Korea Securities Depository is the central securities depository (CSD) of Korea, providing central custody of securities, book-entry transfer, and settlement of securities transactions. KSD was established in December 6, 1974, under the Securities and Exchange Act (later consolidated into the Financial Investment Services and Capital Markets Act). It is a non-classified public institution under the Financial Services Commission (South Korea).

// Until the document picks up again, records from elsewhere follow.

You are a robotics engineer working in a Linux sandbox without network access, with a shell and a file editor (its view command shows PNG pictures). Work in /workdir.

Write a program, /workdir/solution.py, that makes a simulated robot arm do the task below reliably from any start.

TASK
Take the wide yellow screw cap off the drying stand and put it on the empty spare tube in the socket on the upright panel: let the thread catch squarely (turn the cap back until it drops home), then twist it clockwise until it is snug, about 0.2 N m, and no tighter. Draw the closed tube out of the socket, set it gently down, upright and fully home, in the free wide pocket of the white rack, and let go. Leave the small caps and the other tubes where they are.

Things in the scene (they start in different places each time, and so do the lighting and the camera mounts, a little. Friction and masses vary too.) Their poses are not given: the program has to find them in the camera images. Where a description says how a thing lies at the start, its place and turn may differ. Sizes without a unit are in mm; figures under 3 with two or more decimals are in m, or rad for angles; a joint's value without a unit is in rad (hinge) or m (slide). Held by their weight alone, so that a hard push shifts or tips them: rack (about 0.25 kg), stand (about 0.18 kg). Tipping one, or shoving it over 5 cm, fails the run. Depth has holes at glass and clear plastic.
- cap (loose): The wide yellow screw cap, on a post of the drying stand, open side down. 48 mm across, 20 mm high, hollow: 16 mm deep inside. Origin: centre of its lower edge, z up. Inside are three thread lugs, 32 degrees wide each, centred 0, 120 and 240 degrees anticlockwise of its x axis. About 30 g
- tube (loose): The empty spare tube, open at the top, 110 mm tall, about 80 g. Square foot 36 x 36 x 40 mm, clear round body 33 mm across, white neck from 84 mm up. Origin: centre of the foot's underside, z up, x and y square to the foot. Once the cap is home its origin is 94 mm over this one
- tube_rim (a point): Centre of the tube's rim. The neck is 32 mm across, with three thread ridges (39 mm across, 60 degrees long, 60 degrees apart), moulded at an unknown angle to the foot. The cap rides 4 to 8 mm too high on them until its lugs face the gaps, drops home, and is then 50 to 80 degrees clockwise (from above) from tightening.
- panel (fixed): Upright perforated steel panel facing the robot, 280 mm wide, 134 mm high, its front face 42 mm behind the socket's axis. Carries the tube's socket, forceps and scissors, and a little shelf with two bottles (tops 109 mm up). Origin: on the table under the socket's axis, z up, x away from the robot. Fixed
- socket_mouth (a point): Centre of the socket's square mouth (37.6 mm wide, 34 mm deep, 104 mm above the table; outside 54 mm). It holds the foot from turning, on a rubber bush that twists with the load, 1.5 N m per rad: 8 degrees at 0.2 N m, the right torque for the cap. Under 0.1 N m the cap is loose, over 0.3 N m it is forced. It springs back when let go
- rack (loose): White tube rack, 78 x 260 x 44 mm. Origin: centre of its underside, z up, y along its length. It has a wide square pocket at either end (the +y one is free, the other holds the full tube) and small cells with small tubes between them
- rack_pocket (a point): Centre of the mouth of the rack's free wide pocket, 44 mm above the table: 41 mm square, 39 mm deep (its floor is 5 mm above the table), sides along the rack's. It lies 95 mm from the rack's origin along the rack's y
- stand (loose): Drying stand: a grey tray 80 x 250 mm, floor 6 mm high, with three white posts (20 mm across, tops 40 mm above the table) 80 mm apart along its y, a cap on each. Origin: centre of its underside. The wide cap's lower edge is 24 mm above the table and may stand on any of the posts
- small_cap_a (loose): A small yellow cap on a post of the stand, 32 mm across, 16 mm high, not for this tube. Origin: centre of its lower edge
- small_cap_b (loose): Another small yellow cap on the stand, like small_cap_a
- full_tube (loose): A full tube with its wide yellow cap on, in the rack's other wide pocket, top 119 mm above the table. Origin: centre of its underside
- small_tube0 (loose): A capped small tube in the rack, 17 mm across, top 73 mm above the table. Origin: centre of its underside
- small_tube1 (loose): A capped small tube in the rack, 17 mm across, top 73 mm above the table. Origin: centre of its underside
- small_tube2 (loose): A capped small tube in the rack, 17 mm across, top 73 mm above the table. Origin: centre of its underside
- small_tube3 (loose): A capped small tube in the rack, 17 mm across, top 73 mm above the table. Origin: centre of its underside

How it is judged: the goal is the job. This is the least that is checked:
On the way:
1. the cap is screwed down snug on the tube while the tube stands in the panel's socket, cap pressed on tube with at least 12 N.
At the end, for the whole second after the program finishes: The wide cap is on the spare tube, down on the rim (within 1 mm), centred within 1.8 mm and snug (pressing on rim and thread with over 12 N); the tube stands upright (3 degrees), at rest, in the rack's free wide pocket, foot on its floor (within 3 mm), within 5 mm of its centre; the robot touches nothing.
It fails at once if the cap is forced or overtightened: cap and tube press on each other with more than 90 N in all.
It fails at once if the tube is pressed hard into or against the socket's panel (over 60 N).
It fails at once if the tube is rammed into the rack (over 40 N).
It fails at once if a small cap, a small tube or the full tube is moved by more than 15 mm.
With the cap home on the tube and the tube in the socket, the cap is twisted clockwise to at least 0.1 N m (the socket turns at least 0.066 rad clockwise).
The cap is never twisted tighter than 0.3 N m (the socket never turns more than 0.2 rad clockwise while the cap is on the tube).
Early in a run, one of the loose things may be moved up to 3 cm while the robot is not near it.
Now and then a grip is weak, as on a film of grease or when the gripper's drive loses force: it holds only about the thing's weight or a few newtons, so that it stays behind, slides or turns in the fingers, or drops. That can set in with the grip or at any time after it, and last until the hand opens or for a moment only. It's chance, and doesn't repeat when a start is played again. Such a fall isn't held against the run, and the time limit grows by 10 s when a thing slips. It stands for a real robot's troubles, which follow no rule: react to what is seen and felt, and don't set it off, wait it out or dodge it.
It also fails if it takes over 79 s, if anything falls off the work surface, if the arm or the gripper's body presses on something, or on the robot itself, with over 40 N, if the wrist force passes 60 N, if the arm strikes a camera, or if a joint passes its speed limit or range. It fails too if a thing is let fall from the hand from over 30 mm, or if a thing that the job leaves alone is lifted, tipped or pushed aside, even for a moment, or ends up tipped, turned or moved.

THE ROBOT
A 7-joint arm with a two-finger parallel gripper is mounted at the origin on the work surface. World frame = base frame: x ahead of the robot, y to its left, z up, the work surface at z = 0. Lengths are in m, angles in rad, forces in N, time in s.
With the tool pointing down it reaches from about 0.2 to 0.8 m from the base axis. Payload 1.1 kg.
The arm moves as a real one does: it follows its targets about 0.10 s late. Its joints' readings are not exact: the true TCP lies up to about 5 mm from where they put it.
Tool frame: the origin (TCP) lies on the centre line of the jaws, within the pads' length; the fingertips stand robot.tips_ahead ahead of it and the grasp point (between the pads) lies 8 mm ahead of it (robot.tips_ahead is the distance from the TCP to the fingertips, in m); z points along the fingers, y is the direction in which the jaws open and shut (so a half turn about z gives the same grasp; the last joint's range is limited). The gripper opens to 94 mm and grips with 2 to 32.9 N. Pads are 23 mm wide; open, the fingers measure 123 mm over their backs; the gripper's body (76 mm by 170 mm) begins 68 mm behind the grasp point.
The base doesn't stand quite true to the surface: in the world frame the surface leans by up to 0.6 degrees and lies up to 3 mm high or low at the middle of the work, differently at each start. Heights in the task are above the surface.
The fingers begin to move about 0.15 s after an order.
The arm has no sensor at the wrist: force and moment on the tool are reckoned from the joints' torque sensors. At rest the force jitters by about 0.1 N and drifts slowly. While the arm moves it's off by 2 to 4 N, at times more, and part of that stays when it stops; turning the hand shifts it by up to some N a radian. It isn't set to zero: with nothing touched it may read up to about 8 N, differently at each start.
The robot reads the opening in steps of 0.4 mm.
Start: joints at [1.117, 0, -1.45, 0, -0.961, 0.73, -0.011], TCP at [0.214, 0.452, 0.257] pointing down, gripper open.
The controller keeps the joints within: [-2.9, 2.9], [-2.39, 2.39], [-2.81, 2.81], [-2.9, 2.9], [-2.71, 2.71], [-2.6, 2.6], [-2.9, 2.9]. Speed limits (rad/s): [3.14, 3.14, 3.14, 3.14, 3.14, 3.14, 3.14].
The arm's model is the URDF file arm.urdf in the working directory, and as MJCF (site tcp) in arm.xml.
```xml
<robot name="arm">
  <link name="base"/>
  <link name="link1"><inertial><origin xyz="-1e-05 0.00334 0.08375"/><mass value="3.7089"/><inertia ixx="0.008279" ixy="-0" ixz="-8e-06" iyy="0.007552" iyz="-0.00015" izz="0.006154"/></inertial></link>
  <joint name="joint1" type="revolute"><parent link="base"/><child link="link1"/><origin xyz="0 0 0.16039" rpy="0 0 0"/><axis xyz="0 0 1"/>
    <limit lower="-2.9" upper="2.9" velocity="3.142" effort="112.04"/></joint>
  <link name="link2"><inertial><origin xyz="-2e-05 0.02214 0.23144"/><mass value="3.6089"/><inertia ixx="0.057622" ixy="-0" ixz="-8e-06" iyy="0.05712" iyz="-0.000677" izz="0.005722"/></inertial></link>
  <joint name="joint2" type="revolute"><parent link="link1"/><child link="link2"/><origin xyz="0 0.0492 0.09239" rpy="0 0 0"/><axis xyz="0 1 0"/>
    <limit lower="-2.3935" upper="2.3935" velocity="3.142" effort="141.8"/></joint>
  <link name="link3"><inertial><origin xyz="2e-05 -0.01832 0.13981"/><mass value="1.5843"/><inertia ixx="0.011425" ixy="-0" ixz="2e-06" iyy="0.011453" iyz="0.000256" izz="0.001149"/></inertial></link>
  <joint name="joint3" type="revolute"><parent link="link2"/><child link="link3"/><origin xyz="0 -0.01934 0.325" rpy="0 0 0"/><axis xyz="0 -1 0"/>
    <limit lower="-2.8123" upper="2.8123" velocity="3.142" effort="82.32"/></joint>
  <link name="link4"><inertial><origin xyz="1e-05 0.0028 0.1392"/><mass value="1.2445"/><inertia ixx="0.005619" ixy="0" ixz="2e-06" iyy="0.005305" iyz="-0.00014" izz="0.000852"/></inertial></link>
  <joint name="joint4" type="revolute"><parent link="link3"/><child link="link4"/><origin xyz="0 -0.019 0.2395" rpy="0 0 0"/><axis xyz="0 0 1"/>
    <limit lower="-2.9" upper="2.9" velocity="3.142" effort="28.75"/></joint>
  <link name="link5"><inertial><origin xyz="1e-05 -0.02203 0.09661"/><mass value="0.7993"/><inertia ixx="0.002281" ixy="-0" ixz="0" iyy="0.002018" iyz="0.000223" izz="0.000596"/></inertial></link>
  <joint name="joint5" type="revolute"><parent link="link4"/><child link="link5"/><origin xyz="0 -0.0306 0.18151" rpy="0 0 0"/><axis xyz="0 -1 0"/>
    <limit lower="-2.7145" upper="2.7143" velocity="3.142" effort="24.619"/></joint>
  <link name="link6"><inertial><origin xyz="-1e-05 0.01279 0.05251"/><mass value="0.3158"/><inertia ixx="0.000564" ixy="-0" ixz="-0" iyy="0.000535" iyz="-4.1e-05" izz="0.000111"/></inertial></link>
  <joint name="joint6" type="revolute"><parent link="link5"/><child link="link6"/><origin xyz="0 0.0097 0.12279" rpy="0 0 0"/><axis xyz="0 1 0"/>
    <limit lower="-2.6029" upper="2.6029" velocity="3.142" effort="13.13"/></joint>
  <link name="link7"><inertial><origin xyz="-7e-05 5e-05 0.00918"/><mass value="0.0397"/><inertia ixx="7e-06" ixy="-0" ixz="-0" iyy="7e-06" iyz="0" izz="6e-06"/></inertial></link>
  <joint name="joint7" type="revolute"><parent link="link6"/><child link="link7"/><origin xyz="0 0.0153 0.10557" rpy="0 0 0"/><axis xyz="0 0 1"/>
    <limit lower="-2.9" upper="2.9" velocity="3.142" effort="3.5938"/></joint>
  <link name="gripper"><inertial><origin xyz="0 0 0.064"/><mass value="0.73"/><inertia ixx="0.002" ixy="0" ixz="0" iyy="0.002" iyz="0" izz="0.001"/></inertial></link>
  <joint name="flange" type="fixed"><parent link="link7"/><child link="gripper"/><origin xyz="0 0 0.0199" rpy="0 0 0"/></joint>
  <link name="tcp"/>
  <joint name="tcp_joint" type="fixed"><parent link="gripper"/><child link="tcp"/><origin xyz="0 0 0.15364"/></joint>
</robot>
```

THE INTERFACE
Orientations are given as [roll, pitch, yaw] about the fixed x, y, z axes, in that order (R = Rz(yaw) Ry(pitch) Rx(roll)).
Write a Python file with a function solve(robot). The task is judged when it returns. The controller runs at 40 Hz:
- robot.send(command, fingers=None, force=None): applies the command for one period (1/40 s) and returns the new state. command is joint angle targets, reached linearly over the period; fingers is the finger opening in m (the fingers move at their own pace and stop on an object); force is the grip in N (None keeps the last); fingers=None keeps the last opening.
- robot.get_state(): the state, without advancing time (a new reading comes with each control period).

As of 2014, KSD held in custody securities valued at KRW 3,149 trillion, and processes a daily average of KRW 70 trillion in securities related cash.

== History ==
The rapid growth of the Korean securities market in the 1970s called for an efficient facility for the custody and settlement of securities. The 5th amendment the Securities and Exchange Act (SEA) on February 6, 1973 provided the legal grounds to implement a CSD system, and on December 6, 1974, the Korea Securities Settlement Corporation (KSSC) was established. On April 25, 1994, KSSC was re-incorporated as Korea Securities Depository (KSD), a special public corporation pursuant to the 11th amendment to the SEA (December 17, 1993). The amendment also provided a legal basis for KSD to act as the sole CSD of Korea. On February 9, 2010, with the enforcement of the Capital Market and Financial Investment Business Act, the name was changed to Korea Securities Depository(KSD).